日本ではメッセンジャーアプリといえばLINEを利用している人が圧倒的に多いが、世界中を見渡すとWhatsAppやFacebookのMessenger、WeChat、Kakao、Viberなどたくさんのメッセンジャーアプリが存在している。

そしてスマートフォンの世界的な普及に伴って、メッセンジャーアプリの利用者数は世界規模で増加している。Facebook傘下で世界最大のメッセンジャーアプリであるWhatsAppは月間アクティブユーザー数が全世界で8億人、FacebookのMessengerは7億人、LINEが2億5,000万人いる。1人で複数のメッセンジャーアプリを相手に応じて使い分けている人もたくさん存在している。

また海外では今でもメッセンジャーアプリと併用してショートメッセージ(SMS)の利用が一般的である。日本では15年以上前から、NTTドコモなどの通信事業者が提供しているメールサービスの方が一般的であったことや、通信事業者間でのSMS送受信が長いことできなかったことから、SMS利用は一般的でなかった。

ジュニパーリサーチの調査によると、2014年のメッセージ市場の市場規模は1,130億5,000万ドルだったが、2019年には1,120億9,000万ドルに減少すると言われている。この市場規模の数字のほとんどがショートメッセージ(SMS)の収入である。メッセージの主流は携帯電話でのショートメッセージ(SMS)である。SMSはどのような携帯電話でも搭載されている機能なので、貧富や老若男女問わずに誰もが頻繁にSMSを送受信している。

メッセンジャーアプリの収入はSMSと比べると1%以下もなく、メッセージ市場の構造はこれからも変わらない。

■氾濫するプリペイドSIM

一方で、今後もメッセンジャーアプリの利用は増加すると予測されており、2014年には1年で31兆通だったメッセージは2019年までに100兆通まで拡大すると想定されている。

メッセンジャーアプリは基本的にアプリ同士では無料で音声通話やテキストや写真、動画などの送受信が利用できる。SMSは1通につきいくらという通信事業者が設定した値段で有料である。

無料だからSMSよりもメッセンジャーアプリの方が人気あるのは1つの要因である。しかし、SMSよりもメッセンジャーアプリの方が使い勝手が良いのだ。

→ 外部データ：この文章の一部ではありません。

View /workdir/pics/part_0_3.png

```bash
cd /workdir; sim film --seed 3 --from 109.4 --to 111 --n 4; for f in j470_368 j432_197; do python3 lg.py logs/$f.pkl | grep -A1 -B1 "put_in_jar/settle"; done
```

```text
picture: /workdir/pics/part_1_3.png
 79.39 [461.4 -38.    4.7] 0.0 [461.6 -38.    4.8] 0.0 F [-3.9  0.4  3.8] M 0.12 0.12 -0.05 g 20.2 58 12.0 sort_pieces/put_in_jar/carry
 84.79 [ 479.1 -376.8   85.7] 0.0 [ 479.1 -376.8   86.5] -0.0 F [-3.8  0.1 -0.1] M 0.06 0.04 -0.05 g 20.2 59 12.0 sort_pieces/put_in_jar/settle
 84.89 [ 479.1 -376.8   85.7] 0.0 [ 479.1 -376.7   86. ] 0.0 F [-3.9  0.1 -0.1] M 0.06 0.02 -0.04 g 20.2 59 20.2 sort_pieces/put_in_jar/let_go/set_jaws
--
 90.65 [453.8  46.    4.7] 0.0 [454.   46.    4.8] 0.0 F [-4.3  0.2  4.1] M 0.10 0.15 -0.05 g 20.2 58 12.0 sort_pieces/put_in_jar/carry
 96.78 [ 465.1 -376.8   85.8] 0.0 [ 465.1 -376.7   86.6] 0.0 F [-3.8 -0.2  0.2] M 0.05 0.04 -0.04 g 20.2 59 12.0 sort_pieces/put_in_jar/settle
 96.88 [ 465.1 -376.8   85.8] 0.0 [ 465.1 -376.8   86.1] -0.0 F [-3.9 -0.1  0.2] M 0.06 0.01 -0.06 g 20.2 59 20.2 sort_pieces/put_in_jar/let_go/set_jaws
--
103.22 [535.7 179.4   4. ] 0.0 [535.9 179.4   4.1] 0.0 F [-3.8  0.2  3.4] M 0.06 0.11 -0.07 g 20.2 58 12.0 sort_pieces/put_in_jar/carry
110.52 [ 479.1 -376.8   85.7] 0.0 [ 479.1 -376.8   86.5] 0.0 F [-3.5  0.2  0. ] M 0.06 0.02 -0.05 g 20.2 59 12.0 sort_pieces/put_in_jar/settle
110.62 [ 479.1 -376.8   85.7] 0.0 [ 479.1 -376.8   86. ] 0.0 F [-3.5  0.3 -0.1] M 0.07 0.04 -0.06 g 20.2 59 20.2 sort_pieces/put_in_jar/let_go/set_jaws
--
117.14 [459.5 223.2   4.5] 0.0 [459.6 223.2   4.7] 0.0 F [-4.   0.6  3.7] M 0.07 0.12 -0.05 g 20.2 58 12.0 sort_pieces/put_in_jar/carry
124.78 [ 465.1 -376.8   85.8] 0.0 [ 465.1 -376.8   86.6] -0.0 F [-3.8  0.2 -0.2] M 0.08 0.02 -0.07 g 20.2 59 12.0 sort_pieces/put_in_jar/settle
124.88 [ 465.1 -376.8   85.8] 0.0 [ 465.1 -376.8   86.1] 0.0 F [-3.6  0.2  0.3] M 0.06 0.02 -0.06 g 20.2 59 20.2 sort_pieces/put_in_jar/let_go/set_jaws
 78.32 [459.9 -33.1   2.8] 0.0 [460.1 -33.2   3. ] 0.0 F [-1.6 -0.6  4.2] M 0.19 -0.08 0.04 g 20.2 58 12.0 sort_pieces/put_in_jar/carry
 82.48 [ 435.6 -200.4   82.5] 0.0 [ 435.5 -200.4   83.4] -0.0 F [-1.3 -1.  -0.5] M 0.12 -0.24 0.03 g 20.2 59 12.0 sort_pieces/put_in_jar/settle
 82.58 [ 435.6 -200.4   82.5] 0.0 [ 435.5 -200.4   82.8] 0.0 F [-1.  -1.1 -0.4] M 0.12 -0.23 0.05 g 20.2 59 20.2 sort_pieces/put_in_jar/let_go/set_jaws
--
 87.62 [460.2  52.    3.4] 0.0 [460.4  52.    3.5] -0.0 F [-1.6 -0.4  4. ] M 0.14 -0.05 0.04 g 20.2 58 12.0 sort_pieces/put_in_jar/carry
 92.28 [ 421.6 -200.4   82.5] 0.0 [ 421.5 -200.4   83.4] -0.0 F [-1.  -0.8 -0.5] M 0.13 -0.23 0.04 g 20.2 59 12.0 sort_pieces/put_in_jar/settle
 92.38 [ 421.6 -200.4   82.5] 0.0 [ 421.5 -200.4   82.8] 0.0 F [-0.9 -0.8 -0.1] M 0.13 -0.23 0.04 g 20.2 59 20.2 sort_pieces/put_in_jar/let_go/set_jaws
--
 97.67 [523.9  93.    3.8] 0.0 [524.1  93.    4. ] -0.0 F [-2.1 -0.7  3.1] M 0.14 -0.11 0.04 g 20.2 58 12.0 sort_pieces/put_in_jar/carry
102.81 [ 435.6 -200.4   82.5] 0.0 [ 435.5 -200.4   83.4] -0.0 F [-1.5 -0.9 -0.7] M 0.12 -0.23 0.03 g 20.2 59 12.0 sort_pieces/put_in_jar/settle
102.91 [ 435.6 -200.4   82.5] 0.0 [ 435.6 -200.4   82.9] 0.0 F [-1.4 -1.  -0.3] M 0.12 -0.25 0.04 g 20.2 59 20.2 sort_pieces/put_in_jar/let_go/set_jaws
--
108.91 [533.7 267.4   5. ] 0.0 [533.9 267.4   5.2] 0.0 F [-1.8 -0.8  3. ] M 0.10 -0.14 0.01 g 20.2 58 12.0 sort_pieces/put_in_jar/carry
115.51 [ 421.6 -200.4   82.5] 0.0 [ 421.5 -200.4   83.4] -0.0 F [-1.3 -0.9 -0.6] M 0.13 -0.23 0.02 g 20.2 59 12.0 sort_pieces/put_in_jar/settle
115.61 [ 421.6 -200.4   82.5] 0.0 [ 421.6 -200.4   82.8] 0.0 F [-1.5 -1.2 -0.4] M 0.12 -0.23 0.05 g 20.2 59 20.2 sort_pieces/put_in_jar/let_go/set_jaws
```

新興国を中心とした海外の多くの国では日本のようなポストペイド方式ではなく、プリペイド方式でSIMカードを購入するのが主流である。東南アジアや中南米では90%以上がプリペイド方式である国がほとんどである。北米や欧州でも多くの人がプリペイドを利用している。

プリペイドでは使いたい時にSIMカードを購入し、残金が無くなったら必要に応じてチャージをしていく。そのため、1人で複数枚のSIMカードを持っている人が多いので、携帯電話の人口普及率は100%を超えている国がほとんどである。1人で1つの会社のSIMカードを複数持っていることも珍しくない。人々は携帯電話会社に対して愛着や固執は全くない。長期利用者割引のようなものが少ないため、常に新しいキャンペーンを行っていると「キャンペーン対象のSIMカード」を購入して通信費用を少しでも安く済ませる。そしてキャンペーン期間が終了してしまったら、そのSIMカードは使われなくなることも多い。携帯電話会社も年中あらゆるキャンペーンを行って顧客獲得に躍起になっている。町の至る場所でSIMカードを販売している。

▼SIMはキオスクなどで購入が可能で、全キャリアのSIMを販売している。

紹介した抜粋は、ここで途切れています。